Baron von Rabwald held a hand to his nose to stifle the stench. “Sergeant, have some of your men form up a burial detail. Ask the crone if she can give the rites of Morr to these people.”
Ottmar turned around in his saddle, barking out orders to his men. Several soldiers reluctantly dismounted and started to approach the mound, a few opportunistic rats retreating from their approach.
“I shouldn’t do that.”
Ernst spun around, finding Skanir grinning at him from the back of his mule. The dwarf took the pipe from his mouth and pointed with it at the base of one of the mud-brick walls that enclosed the square. It took the baron a moment to realise that he was indicating a strange object jumbled against the crumbling plaster. It was a bizarre collection of rubbish: bits of iron and copper, scraps of cloth and wool, old bones and sticks. All of it was tied together with rags.

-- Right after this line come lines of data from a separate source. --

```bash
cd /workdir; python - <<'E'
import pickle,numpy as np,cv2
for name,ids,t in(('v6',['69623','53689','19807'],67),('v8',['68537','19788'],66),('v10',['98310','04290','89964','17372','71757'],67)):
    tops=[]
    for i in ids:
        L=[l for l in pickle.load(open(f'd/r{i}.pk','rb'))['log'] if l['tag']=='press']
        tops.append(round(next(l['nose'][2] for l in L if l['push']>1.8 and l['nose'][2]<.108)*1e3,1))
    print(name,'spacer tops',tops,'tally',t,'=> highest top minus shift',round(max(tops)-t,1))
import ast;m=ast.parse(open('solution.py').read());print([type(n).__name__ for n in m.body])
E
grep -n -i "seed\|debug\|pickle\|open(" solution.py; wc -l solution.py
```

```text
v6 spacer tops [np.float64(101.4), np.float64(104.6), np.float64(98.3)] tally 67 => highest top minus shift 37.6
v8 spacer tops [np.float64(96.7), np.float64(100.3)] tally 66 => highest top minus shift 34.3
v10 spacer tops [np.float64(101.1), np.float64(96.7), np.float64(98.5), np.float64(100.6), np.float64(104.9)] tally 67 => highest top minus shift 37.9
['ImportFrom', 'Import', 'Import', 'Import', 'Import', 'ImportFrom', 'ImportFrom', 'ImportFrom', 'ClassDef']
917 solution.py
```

Ernst was reminded of the bundles they had seen refugees from the towns threatened by Zahaak carrying as they fled their homes, but what sort of idiot would bother about such junk? Skanir stabbed his pipe at another wall, and Ernst saw two more bundles of garbage. Now that he knew what he was looking for, the baron could see several more clustered around the plaza. He directed his puzzled gaze back at the dwarf.
“Somebody’s been doing a bit of looting,” Skanir commented, tucking his pipe back in his belt. “Probably waiting for nightfall before making away with it.”
“Looting?” Ernst scoffed. “Who would bother stealing that kind of junk?”